すぐに団長に伝えはしたが、結局放っておくことに変わりはなかった。面倒くさそうだもんね。
その後も懲りずに近付いてくるストーカーを、ボスが何度も撃退していく。ここまでしつこいと……結構、気持ち悪い。痛い目にもあっているのに。
「サシャ、次で最後だ。聞き終わったら一度みんなと合流するぞ」
「わかりました」
鍛冶屋のおじさんに話しかける団長を見守る。するとようやく、手がかりを掴むことができた。
団長の手には折り畳まれた一枚の紙がある。
「自分を探す奴が来たら渡してくれと、預かっていたそうだ」
「私達が来るの、わかってたってことですか?」
「俺達じゃなくても…追われる自覚があるんだろうな。他にも何かやらかしているのかもしれん」
また後ろでボスが見えない何かにパンチを入れたが無視し、団長が開いた紙を覗き込む。
そこにはまた日本語が書いてあったのだが、その内容にこっそり拳を握りしめた。
「なんだ、またこれか。うーん……わからん!」
「そうですね。困りましたね」
アホ女…と、書かれているなんて………言えない。
しかしこれでハッキリした。こいつの狙いは、私である。なんの用があるのか知らないが、バカに続きアホときた。女と断定もされているし…
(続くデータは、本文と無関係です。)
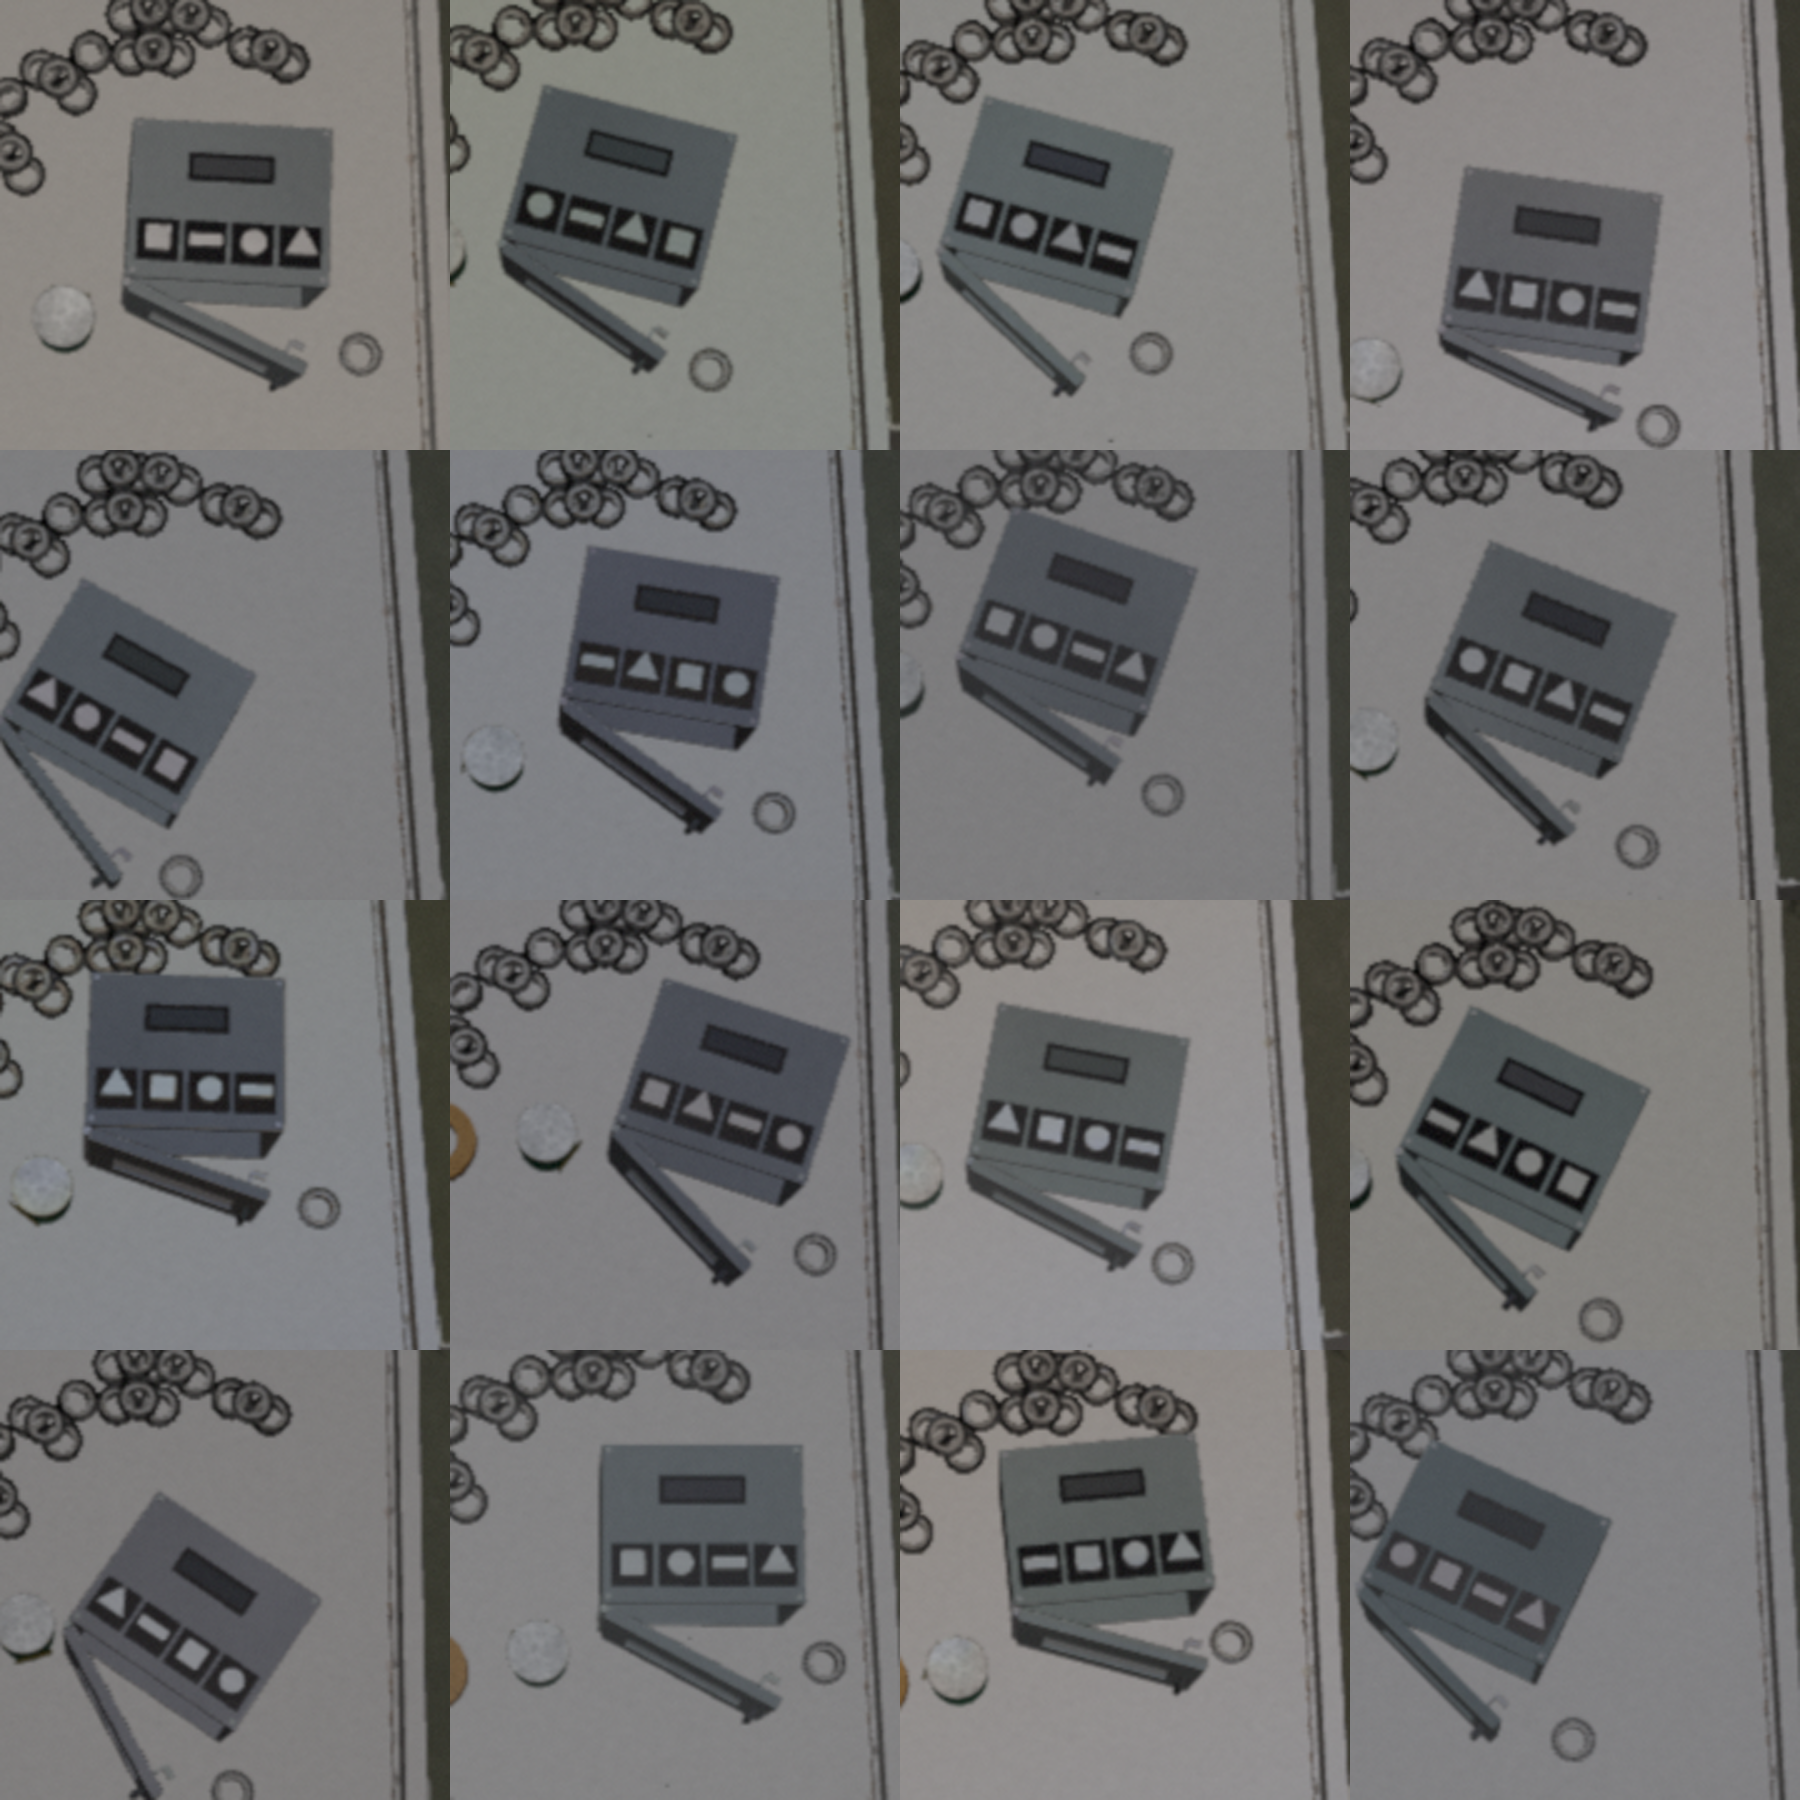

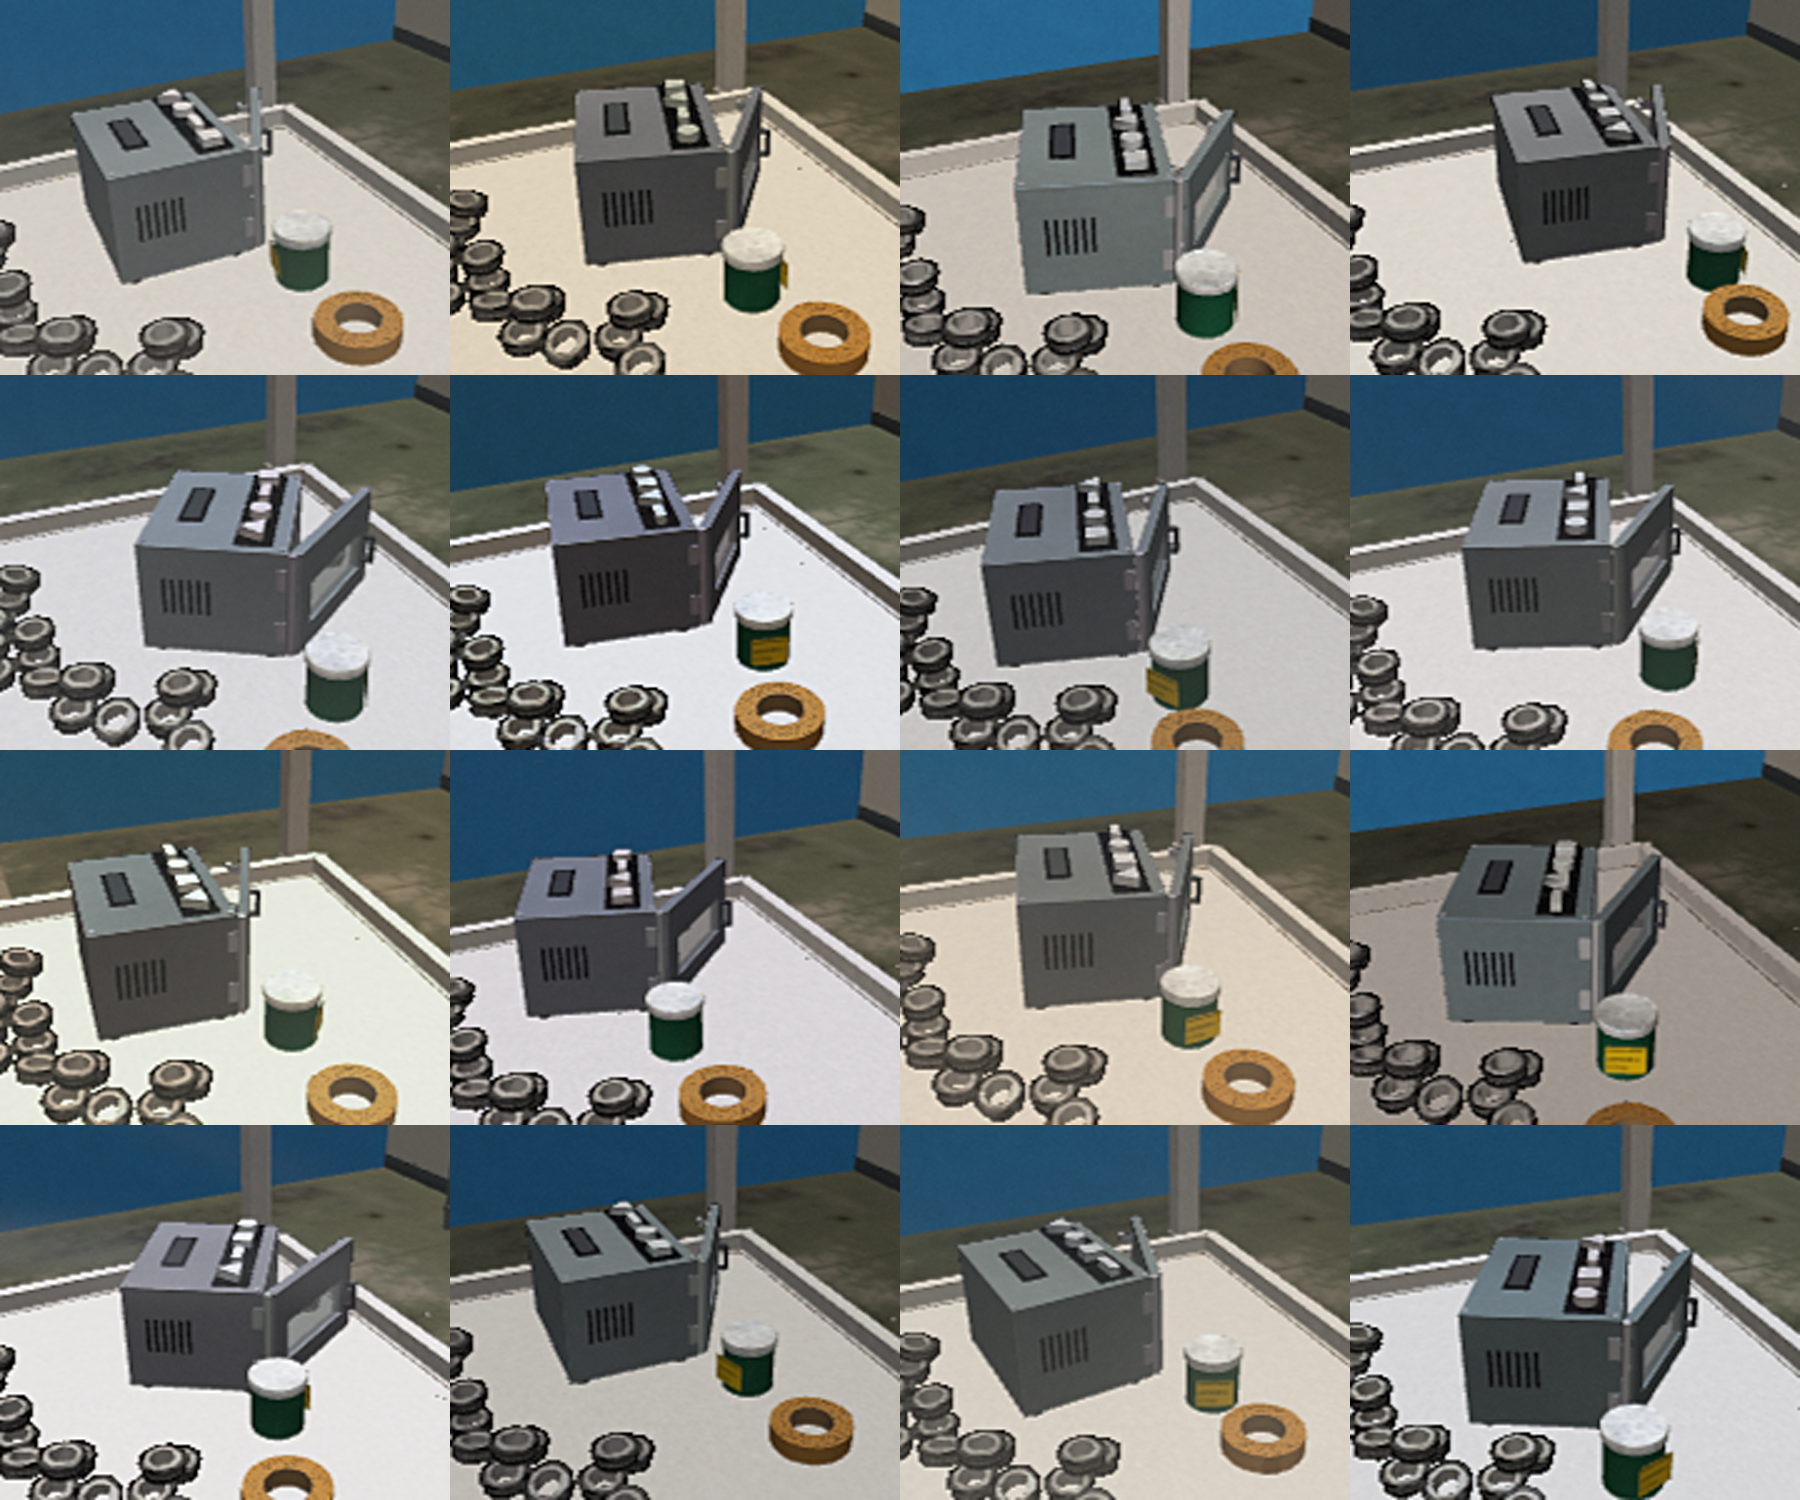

随分と低俗な嫌がらせをしてくるじゃないか。喧嘩は売られても買いたくないが、一発くらいは殴っても許されるだろう。
根気強く鍛冶屋をまわったのが無駄になったわけだが、それを知るのは私のみ。とりあえず紙を持ち三人と合流することにしたのだが…
「このままというわけにもいかんな。ボス、連れてこれるか?」
(あまり触りたくないが……仕方ないね)
とても嫌そうなボスが素早く移動し、なにかを掴んで戻ってくる。相変わらず姿は見えないが、引きずった跡はバッチリ残っていた。
「隠蔽魔法を解いてくれないか?」
「……」
「あまり手荒な真似はしたくないんだ。……解かなくていいから、何が目的か教えてくれ」
「……」
何を言ってもだんまりなそいつに痺れをきらしたボスが、掴んでいた何かをぎゅっと握る。痛そうな声が聞こえた。
「や、やめろ…!俺様を誰だと思っている?!」
「いや、全くわからないんだが」
「姿くらい見せたらいいのに」
「そんなこと、できるわけがないだろう!俺様は高貴な王っ………………一般人だ!」
思わず団長と顔を見合わせ、小声で会話する。これ…
「サシャ。この国の王子な気がするんだが」
「私もです。どうします?」
「まさか向こうから来るとはなぁ。身分を明かされたわけじゃないし…なんなら数発入れてしまったし」
知らないふりをするぞと真剣な表情の団長に、頷く。関わりたくなかったのに。
ボスにも手を離すよう言えば、ドスン!と尻もちをつく音が聞こえた。申し訳ないとは思うが、一般人だと自分で言ったし。問題ないはずだ。
「俺達は忙しい。後をついてこられても困るし、迷惑だ。やめてくれないか」
「ふ、ふん…!貴様らの言うことなど、俺様が聞くわけがっ…!」
「そうか。言ってもやめてくれないなら、こちらもそれなりの対処をする。文句は言わせないぞ」
凄む団長に私がビビっていれば、行くぞと手を引かれる。え、置いてくんですか?
「何を言っても無駄そうだったからな。またついてきたらボスに牽制してもらうとして、今夜アイーダに報告するしかないだろう。一応王子らしいからな」
「そうですね……私達の方が立場弱いですし…」
それにしても、まさか王子本人が来るとは思わなかった。しかも隠蔽魔法を使いストーカーまでするとは…暇なのだろうか。
まだついてきているというボスの報告を受け、全員が呆れる。しつこいにも程があるだろう。